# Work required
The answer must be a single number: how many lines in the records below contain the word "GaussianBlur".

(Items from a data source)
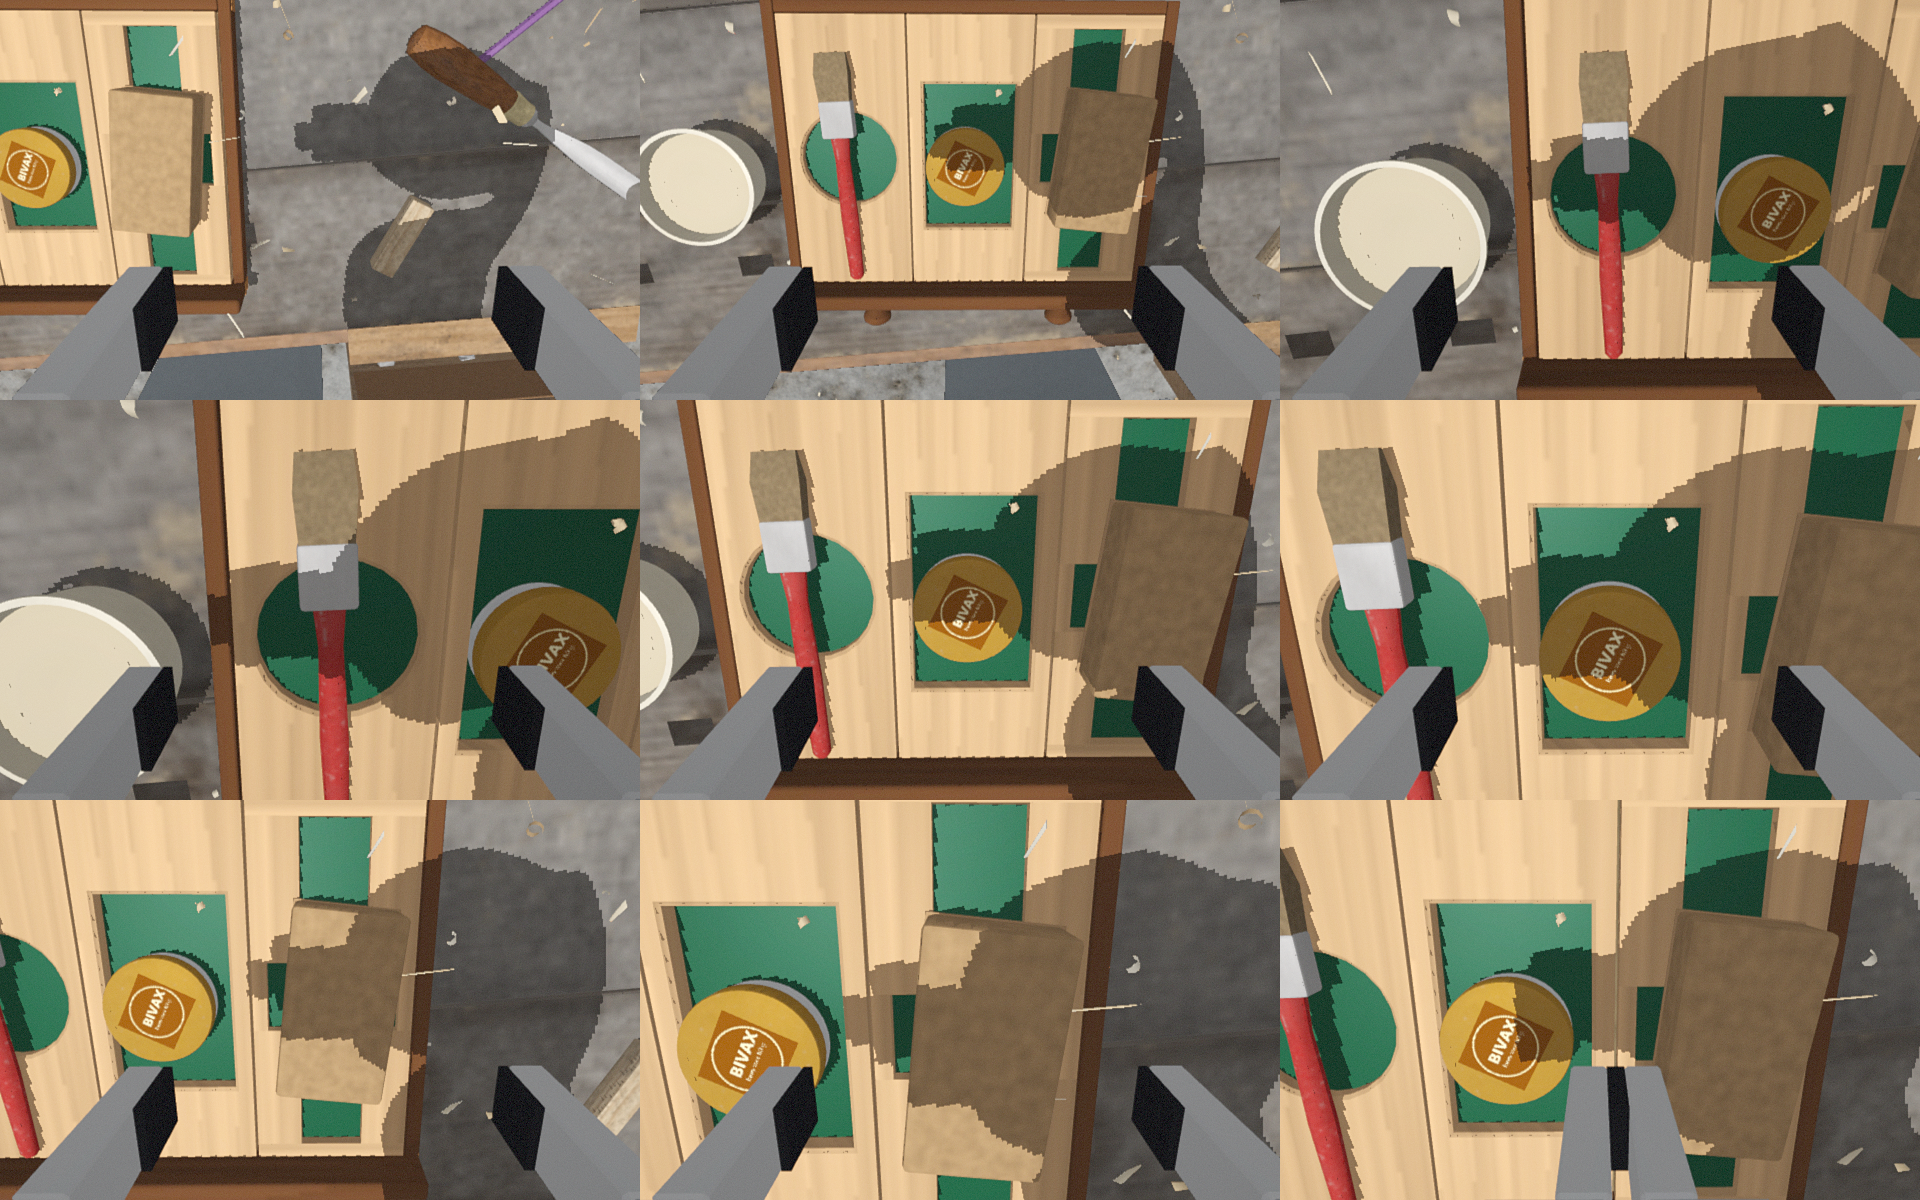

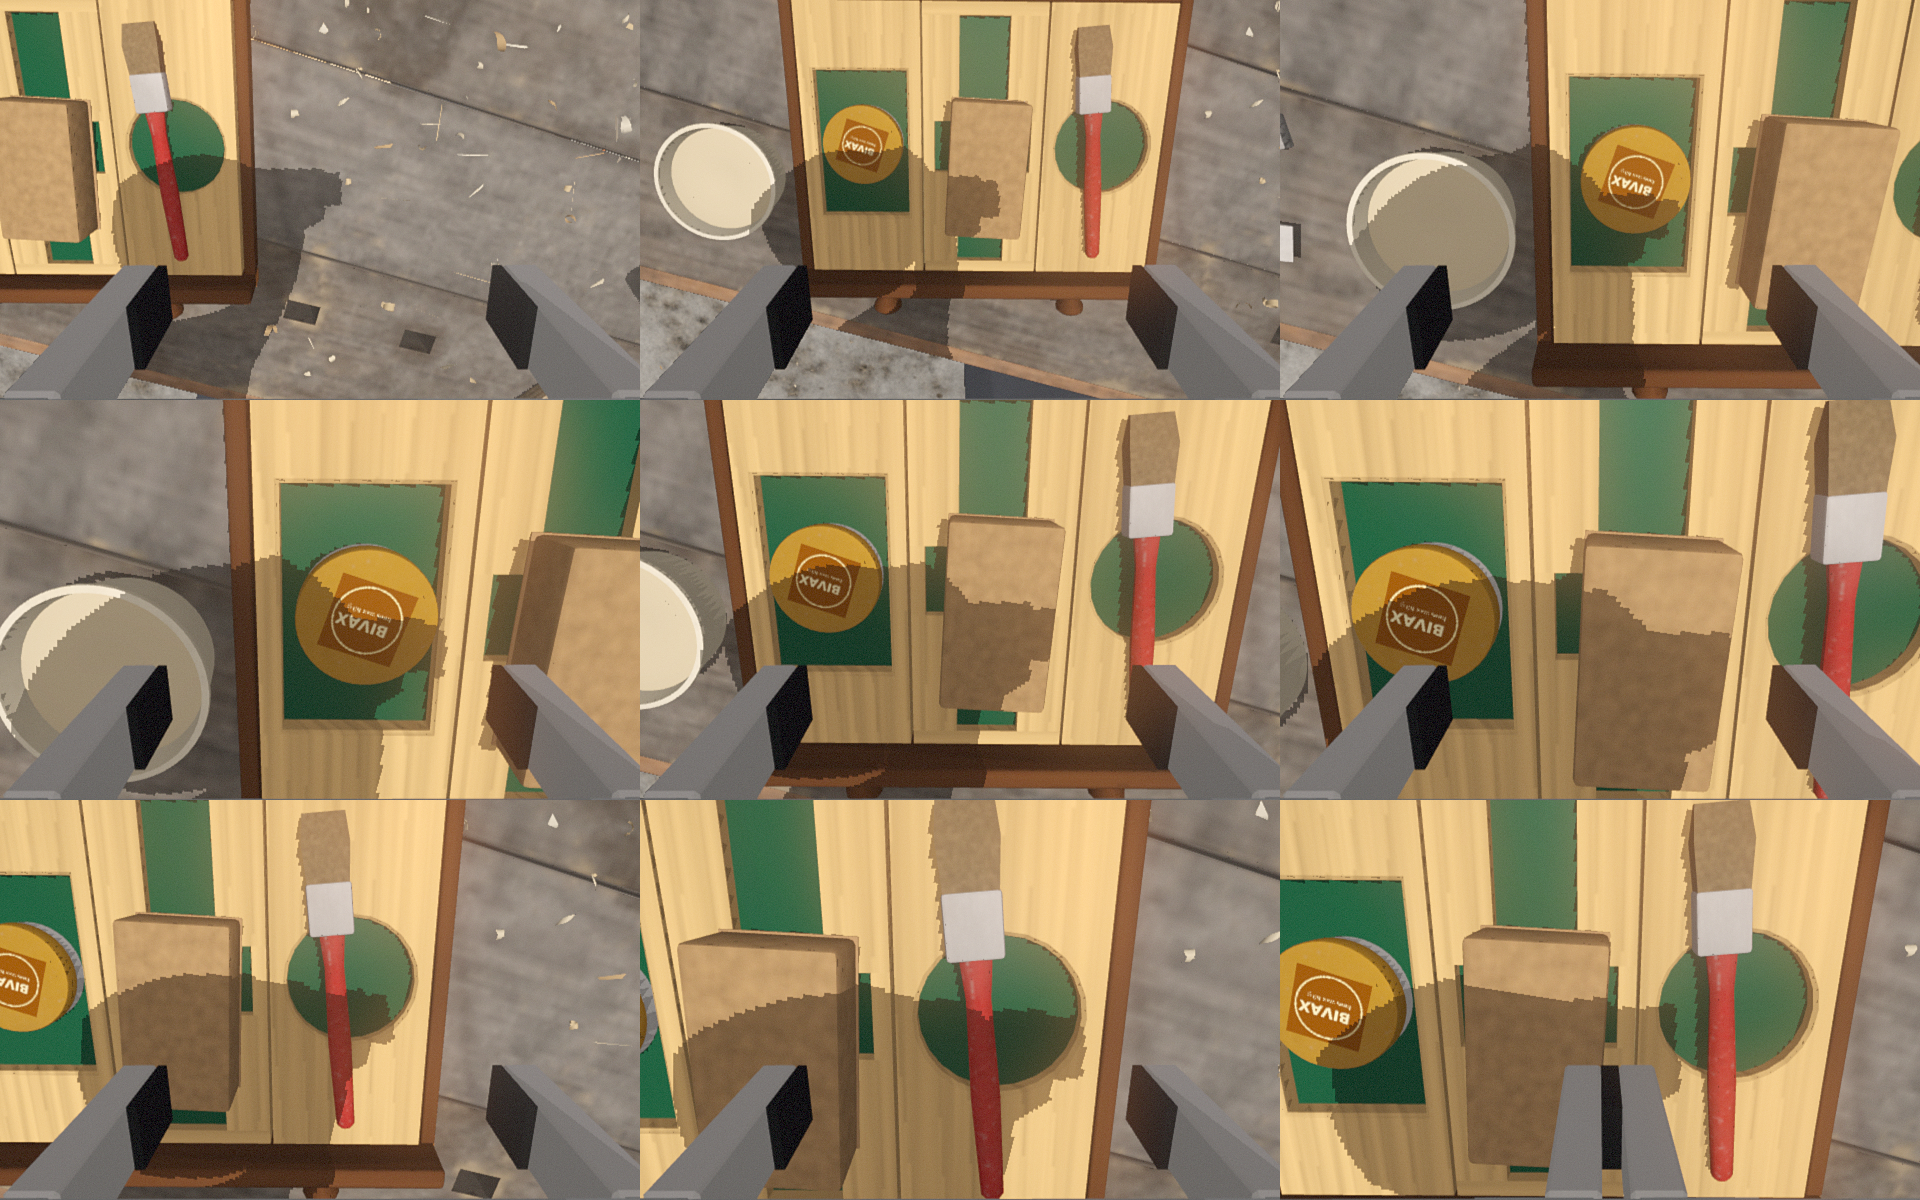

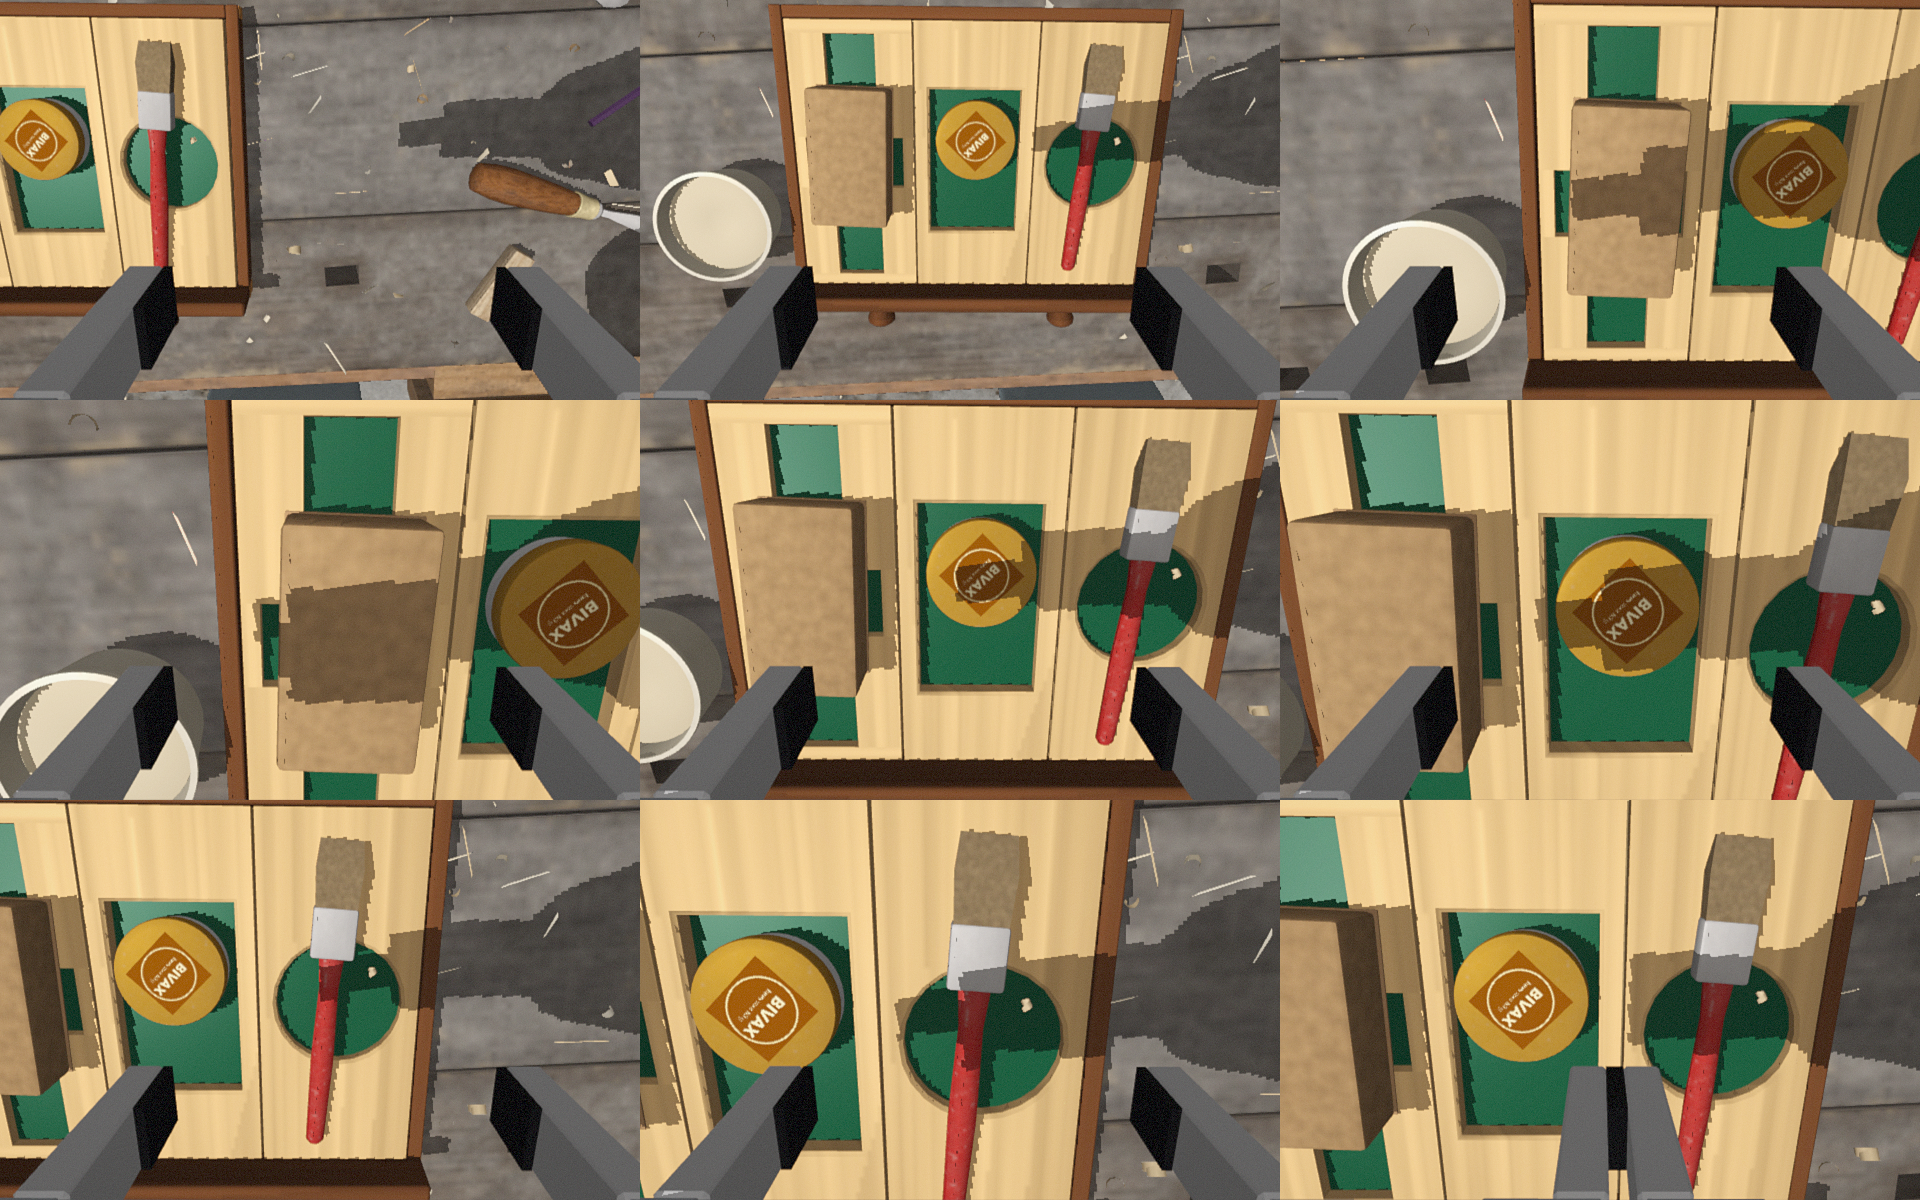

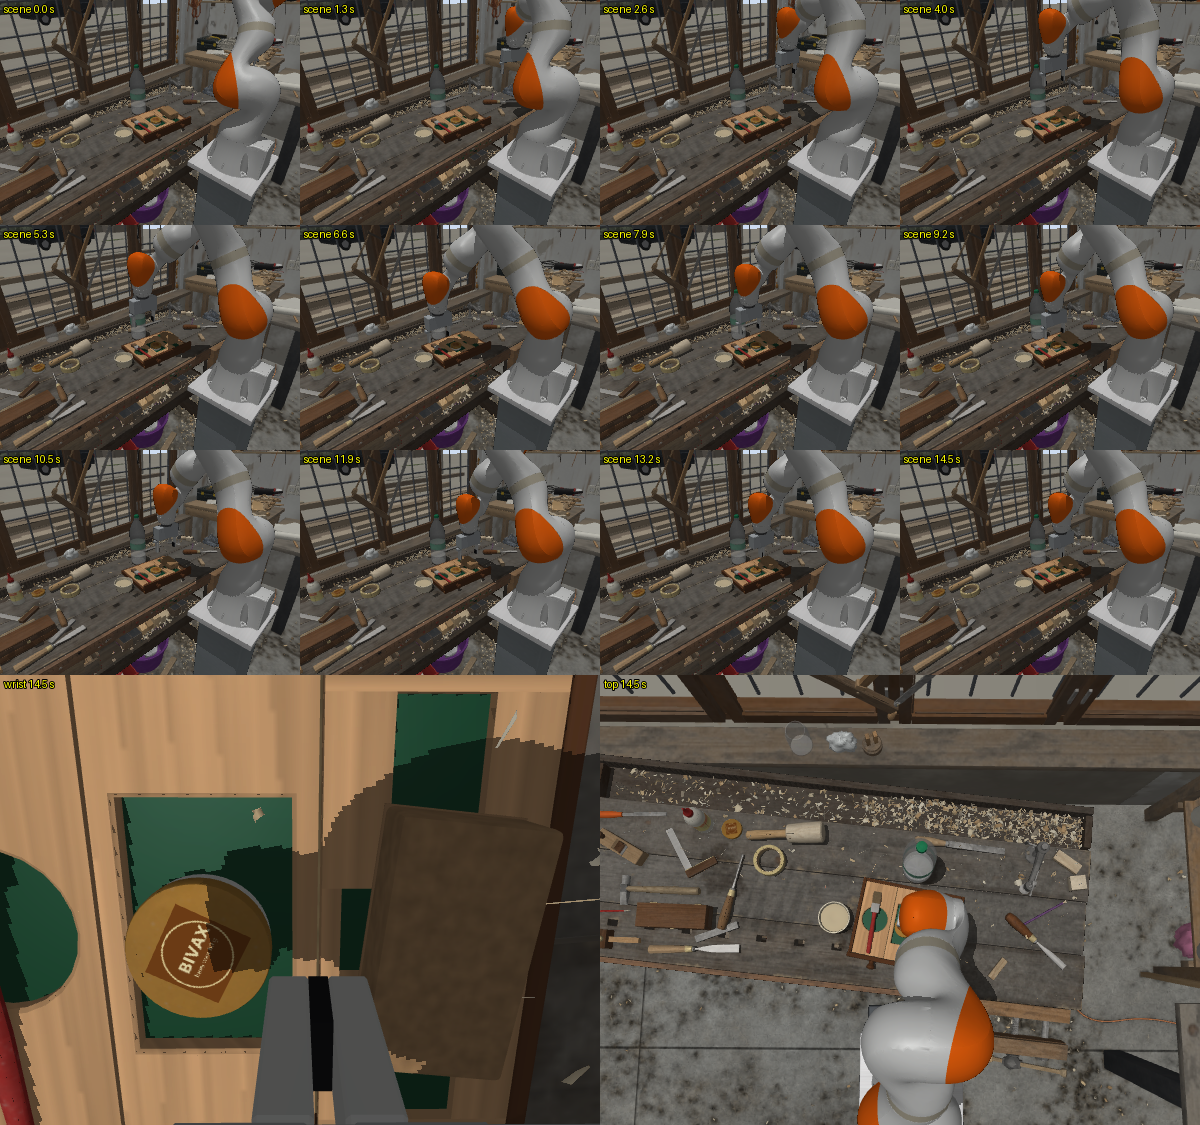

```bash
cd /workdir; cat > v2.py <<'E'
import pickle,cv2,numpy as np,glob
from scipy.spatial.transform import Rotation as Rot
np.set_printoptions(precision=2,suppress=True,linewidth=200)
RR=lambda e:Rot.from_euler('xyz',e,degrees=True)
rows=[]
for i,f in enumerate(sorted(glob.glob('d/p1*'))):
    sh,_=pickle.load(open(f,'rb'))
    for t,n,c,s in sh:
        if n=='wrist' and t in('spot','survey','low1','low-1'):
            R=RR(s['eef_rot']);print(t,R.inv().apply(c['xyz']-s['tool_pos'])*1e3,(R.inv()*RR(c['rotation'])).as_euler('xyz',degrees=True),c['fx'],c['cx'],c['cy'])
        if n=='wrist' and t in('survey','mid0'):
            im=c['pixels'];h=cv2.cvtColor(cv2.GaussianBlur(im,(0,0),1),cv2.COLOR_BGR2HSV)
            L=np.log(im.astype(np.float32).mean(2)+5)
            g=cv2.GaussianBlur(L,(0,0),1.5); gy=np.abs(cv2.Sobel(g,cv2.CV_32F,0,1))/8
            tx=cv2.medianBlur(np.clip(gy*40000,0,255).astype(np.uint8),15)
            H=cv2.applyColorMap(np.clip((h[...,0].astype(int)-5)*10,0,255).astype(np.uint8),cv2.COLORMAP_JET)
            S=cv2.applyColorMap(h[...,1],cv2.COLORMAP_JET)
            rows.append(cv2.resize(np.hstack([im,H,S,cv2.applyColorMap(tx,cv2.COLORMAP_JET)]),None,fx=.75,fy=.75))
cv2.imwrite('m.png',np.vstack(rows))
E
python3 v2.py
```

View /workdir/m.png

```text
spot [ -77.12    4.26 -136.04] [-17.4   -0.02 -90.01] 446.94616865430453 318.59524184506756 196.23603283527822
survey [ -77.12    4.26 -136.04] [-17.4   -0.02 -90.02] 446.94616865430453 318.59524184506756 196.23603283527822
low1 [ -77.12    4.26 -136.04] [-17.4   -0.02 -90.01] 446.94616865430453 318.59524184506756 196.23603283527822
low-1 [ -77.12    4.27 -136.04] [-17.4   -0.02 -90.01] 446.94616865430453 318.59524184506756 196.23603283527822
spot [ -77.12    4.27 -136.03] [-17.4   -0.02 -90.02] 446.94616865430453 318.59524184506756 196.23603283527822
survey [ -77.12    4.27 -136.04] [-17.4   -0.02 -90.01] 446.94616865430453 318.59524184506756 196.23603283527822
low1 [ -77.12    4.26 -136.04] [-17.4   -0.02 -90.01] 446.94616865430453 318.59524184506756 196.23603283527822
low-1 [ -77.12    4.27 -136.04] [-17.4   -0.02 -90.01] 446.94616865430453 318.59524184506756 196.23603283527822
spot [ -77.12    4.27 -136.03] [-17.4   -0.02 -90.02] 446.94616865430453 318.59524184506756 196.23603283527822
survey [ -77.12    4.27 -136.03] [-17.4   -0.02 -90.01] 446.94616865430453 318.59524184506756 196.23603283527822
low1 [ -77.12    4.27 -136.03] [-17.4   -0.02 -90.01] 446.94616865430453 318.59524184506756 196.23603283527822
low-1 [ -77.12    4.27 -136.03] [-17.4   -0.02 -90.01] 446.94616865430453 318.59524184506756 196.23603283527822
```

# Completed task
2